鲁迅《过客》与西方表现主义
鲁迅散文诗《野草》的创作方法,历来是一个众说纷纭、难以把握的问题。透过诸多观点,至少有两点是一致的:《野草》明显受到了外来影响;《野草》的创作方法并非现实主义。我认为:笼统地说,《野草》采用了某种创作手法不很科学,也不符合作品的实际,自然也就难以得出较合理的结论,必须对具体的作品进行具体的研究方可把握作品的蕴涵。就《过客》这篇作品而言,我认为它受西方表现主义文学影响最明显。

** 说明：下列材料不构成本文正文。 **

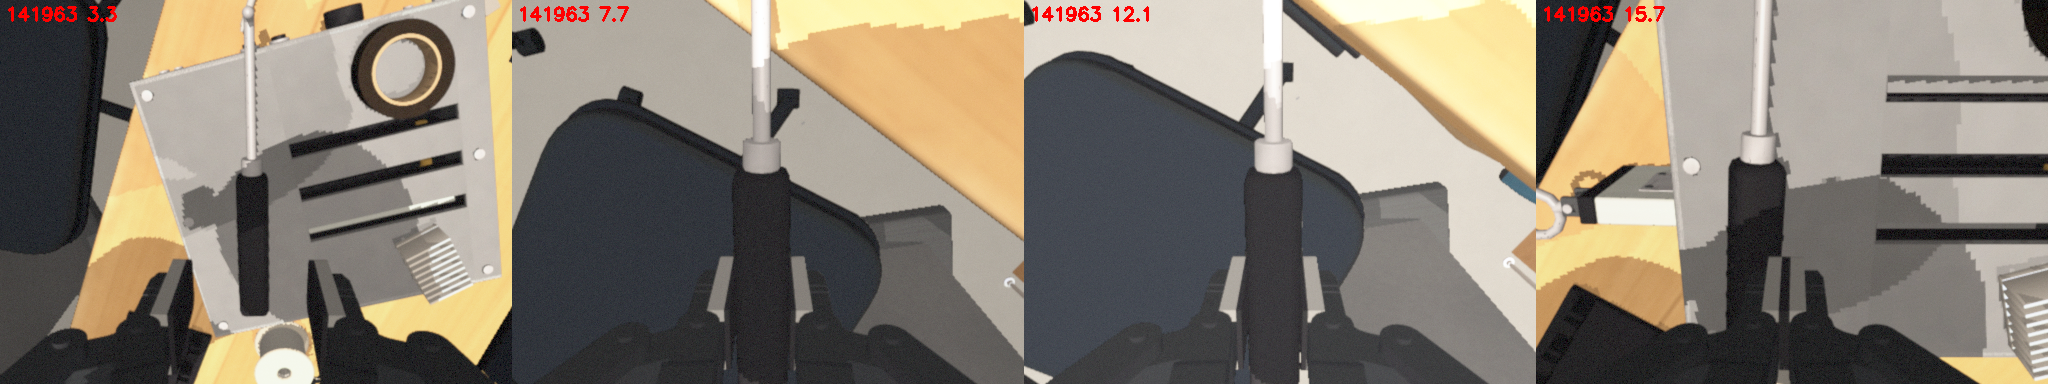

表现主义文艺运动盛行于20世纪初的德国、奥地利、瑞士和北欧各国,鼎盛时期是1910年到20年代中期。它首先起源于德国的绘画界,然后扩展到文学、音乐等领域。其主要特征是:抽象的人物、离奇的情节、奇特的语言等。在生活和艺术的关系上,表现主义反对再现,反对如实地描写现实生活而主张表现人们内心世界。美国现代剧作家尤金·奥尼尔说过:“从前是人与人斗争,现在是人与自己斗争。”说明表现主义文学重在描写内心的矛盾与冲突。为了表现人们内心世界,表现主义作品中的人物往往不是现实生活中的人而是抽象化了的人。他们都是一些象征性的、不具体的、没有血肉的人。作品中的人物可以没有名字,人们所看到的只是男人、女人、父亲、儿子、大人和孩子等等。总之,人物的外形是次要的,关键在于内心世界。

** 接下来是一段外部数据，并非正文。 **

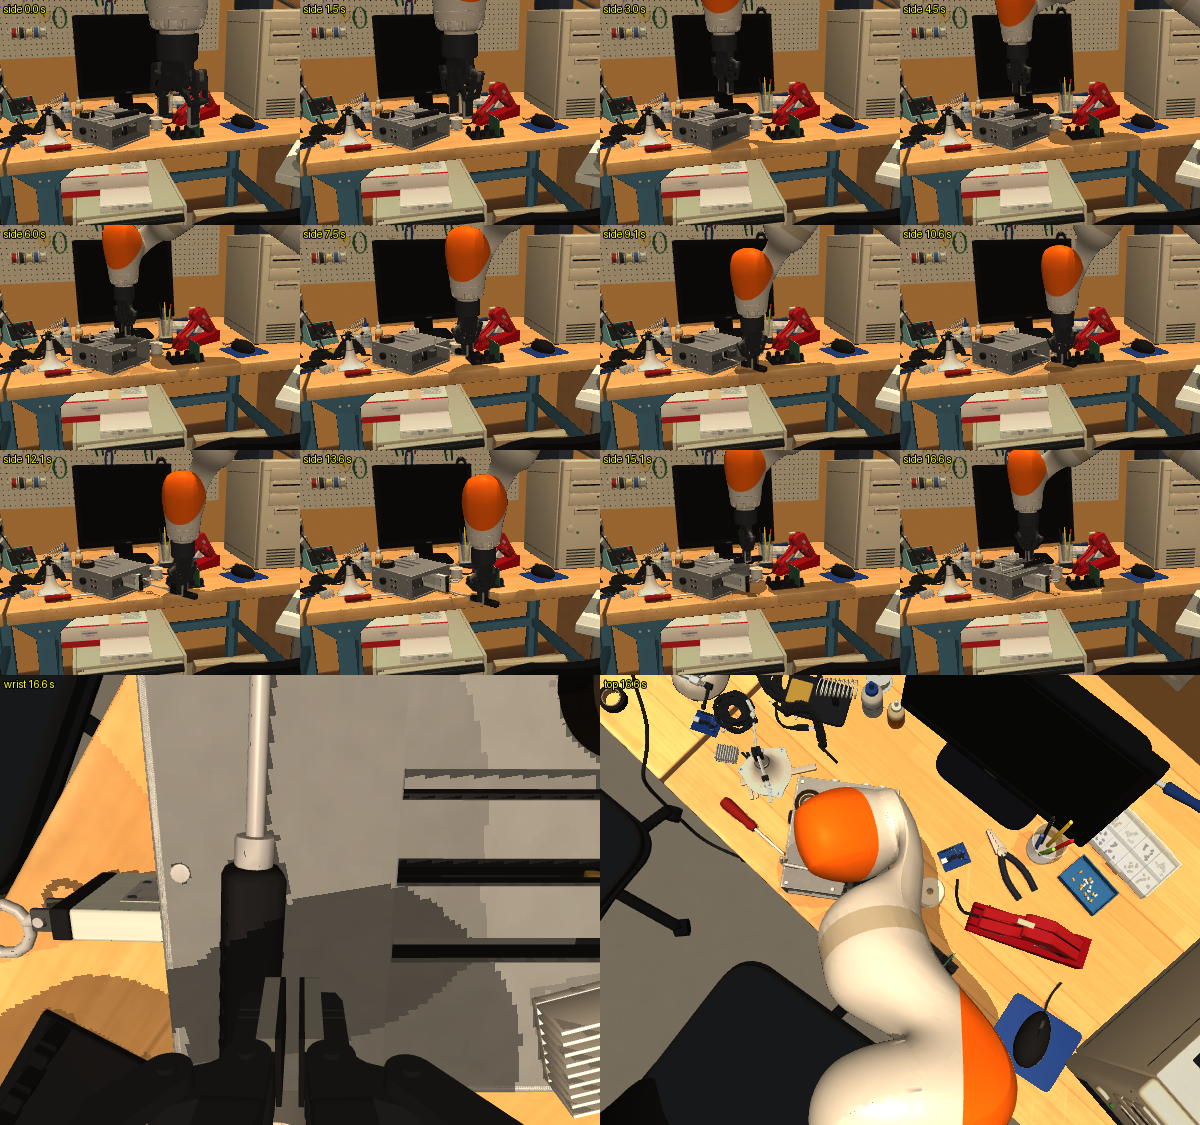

《过客》可以看成一个短剧,但它不同于一般的独幕剧。它的时间、地点、人物我们都不明确或者说不十分明确。时间:“或一日的黄昏”。准确的时间作品未交待,时间背景是模糊的。地点:“或一处。”事件在怎样的环境中发生无法了解。只是在人物上,作品有简单的交待,但他们无名无姓,无来龙去脉,呈现在我们面前的只是三个抽象的人物:老翁、过客和小女孩。他们从哪里来,到哪里去,我们一概不知,事件就在这样的模糊状态下发生,这和表现主义文学所追求的艺术效果基本是一致的。表现主义对艺术形象的组织规律是不感兴趣的,只问是什么,不管为什么,它不去描写人物性格的发展,因而抛弃许多细节,只显示人物抽象的本质。《过客》通篇写了三个抽象的人物,在这三个人物之间发生的事件也让人难以把握,带有一定的荒诞性:“过客”从东面的杂树间跄跟出来,向老翁讨一杯水喝,老人请他坐下,并叫女孩去取水。这时他们之间是这样对话的:
翁:客官,你请坐。你是怎么称呼的?
客:称呼?我不知道。从我还能记得的时候起,我就只一个人,我不知道我本来叫什么。我一路走,有时人们也随便称呼我,各式各样的我也记不清楚了,况且相同的称呼也没有听到过第二回。
翁:阿阿。那么,你是从哪里来的呢?
客:(略略迟疑)我不知道,从我还能记得的时候起,我就在这么走。
翁:对了。那么,我可以问你到哪里去吗?
客:自然可以。但是,我不知道。从我还能记得的时候起,我就这么走,要走到一个地方去,这地方就在前面。我单记得走了许多路,现在来到这里了,我接着就要走向那边去。(西指)前面!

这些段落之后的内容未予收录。